For more than a year, Pope Francis and his close advisors have been preparing an environmental stewardship document called Laudato Si. The text focuses on the effects of climate change on human life.

The document has been issued in the form of an encyclical, one of the most formal statements the pope can make about Catholic doctrine, and it’s the first of his papacy. Last spring, he released another piece of writing on the topic of poverty, but it was a slightly less formal document called an apostolic exhortation.

This, however, is the first instance in which the environment has been the topic of an encyclical. No pontiff has ever issued a statement (about the environment) on this level. John Paul may have put it into a World Day of Peace message, but a World Day of Peace message is down the rung on the ladder of the hierarchy of Catholic documents. Benedict, too, gave a number of homilies and speeches on it, but never at this level.

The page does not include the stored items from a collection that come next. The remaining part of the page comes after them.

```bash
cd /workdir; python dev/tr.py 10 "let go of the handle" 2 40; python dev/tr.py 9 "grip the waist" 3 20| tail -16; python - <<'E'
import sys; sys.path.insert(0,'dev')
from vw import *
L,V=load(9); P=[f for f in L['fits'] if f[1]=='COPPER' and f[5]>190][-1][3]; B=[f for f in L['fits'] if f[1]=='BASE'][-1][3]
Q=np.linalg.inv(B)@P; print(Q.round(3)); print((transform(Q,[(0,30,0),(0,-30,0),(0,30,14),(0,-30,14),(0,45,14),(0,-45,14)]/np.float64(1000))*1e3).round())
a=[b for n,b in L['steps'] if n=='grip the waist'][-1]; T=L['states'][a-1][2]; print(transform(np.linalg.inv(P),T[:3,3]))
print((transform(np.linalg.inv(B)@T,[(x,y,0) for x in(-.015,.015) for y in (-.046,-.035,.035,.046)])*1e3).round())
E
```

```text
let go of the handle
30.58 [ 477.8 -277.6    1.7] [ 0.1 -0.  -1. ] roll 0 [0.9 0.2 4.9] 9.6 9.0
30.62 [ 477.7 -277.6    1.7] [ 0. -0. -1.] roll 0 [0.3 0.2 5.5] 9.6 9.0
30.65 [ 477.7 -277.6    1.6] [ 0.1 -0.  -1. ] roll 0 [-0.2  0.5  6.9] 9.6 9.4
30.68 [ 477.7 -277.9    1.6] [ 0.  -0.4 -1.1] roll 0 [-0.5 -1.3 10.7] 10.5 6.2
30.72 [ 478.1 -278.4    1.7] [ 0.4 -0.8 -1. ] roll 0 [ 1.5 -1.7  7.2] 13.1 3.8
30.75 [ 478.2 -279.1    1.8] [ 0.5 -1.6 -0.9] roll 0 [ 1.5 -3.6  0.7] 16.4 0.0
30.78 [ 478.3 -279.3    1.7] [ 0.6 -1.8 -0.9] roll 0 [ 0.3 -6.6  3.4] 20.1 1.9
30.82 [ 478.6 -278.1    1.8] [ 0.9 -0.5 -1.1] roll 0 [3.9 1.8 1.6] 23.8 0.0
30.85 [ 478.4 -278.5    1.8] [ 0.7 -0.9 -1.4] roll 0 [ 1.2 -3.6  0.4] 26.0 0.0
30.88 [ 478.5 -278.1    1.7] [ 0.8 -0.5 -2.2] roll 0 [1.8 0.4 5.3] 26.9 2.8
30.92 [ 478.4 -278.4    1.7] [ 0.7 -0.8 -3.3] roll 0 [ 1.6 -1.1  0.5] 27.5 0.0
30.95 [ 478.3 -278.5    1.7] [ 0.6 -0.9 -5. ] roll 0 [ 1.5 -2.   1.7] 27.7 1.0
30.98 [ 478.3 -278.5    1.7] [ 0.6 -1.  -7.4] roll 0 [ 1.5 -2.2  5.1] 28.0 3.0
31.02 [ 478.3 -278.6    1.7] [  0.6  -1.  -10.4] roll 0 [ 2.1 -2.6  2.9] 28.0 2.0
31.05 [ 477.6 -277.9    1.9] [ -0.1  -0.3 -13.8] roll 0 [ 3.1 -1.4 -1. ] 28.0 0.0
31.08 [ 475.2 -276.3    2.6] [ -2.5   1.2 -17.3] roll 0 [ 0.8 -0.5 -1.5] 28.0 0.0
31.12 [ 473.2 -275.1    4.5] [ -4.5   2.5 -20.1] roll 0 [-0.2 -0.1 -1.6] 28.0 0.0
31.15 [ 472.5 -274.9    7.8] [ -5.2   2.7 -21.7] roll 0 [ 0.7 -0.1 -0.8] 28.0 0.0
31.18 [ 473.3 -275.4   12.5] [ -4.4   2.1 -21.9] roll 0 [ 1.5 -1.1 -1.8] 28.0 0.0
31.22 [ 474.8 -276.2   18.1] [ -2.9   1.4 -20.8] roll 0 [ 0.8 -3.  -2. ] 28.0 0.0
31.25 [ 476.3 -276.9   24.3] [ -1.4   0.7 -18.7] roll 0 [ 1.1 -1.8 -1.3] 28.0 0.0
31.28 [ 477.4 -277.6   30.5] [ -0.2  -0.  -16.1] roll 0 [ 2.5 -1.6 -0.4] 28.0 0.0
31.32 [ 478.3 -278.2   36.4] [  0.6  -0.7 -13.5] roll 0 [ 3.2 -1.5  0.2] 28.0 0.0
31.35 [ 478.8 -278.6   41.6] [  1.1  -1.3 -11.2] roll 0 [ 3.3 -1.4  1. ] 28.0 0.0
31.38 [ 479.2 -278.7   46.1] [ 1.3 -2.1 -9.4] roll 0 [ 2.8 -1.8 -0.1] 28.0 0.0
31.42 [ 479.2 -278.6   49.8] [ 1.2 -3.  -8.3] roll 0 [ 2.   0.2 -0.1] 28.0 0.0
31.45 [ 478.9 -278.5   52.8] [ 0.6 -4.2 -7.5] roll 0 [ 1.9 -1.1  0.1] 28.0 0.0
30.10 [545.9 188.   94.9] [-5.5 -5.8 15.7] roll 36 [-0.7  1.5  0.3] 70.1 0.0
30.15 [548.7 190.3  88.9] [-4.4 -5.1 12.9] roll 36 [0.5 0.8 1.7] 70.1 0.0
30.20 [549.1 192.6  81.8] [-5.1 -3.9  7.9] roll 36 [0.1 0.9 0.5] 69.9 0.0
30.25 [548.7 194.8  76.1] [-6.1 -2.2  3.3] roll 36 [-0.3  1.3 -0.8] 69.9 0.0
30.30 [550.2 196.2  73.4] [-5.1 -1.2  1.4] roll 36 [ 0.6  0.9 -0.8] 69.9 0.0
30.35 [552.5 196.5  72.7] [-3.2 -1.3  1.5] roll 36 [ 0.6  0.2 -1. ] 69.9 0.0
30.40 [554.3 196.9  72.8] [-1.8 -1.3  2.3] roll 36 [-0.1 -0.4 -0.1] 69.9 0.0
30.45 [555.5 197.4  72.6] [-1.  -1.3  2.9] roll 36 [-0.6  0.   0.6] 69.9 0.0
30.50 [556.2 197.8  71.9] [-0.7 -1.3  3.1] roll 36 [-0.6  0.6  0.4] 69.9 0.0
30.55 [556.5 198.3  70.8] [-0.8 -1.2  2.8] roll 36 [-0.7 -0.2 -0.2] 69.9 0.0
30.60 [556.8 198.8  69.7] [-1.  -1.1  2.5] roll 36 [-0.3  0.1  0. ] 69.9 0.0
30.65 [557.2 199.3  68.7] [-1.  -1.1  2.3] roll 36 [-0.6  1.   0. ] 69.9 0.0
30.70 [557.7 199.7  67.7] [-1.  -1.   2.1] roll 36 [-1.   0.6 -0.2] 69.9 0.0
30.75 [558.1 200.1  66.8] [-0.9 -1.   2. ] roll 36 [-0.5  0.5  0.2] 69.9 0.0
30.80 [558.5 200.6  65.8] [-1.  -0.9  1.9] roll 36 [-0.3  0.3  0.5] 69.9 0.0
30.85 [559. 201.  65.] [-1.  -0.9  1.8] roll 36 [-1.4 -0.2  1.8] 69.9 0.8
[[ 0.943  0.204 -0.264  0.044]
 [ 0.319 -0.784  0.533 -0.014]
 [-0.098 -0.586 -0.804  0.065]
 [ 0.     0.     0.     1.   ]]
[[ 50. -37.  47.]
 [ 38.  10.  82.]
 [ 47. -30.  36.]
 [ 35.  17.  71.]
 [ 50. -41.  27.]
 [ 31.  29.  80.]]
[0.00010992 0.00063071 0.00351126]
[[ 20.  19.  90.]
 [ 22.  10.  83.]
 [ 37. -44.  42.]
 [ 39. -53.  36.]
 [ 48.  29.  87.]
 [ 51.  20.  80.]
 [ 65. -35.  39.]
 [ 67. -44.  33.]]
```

In the document, the pope makes a strong case that humans are at fault for the degradation of the environment. ‘Numerous scientific studies indicate that the major part of global warming in recent decades is due to the high concentration of greenhouse gas … emitted above all because of human activity,’ he writes. His thinking on the environment connects with other major themes of his papacy, including care for the poor and the importance of human life. In the document, he writes that the heaviest impacts of climate change ‘will probably fall in the coming decades on developing countries. Many poor people live in areas particularly affected by phenomena related to heating, and their livelihoods strongly depend on natural reserves and so-called ecosystem services, such as agriculture, fisheries, and forestry.’ The effects on immigrants and refugees are also discussed: changing environmental conditions force them into a position of economic uncertainty in which livelihoods can’t be sustained, he says.

We should know that this encyclical is not a love letter to Greenpeace or any other environmental lobby group. Whilst Francis is embracing the idea of environmental stewardship, he’s doing so as a Catholic theologian, not a liberal activist. In America, the pope’s encyclical is being discussed in terms of U.S. politics, where a significant minority of most Republican voters and legislators deny the existence of climate change. Rick Santorum, a Catholic and former U.S. senator and presidential candidate, advised the pope to ‘leave science to the scientists and focus on what we’re good at, which is theology and morality.’

Francis links his call for environmental stewardship to the Book of Genesis, and he repeatedly couches environmental degradation in theological language. ‘That human beings destroy the biological diversity in God’s creation; that human beings compromise the integrity of the earth and contribute to climate change, stripping the earth of its natural forests or destroying its wetlands; that human beings pollute the water, soil, air; all these are sins,’ he says.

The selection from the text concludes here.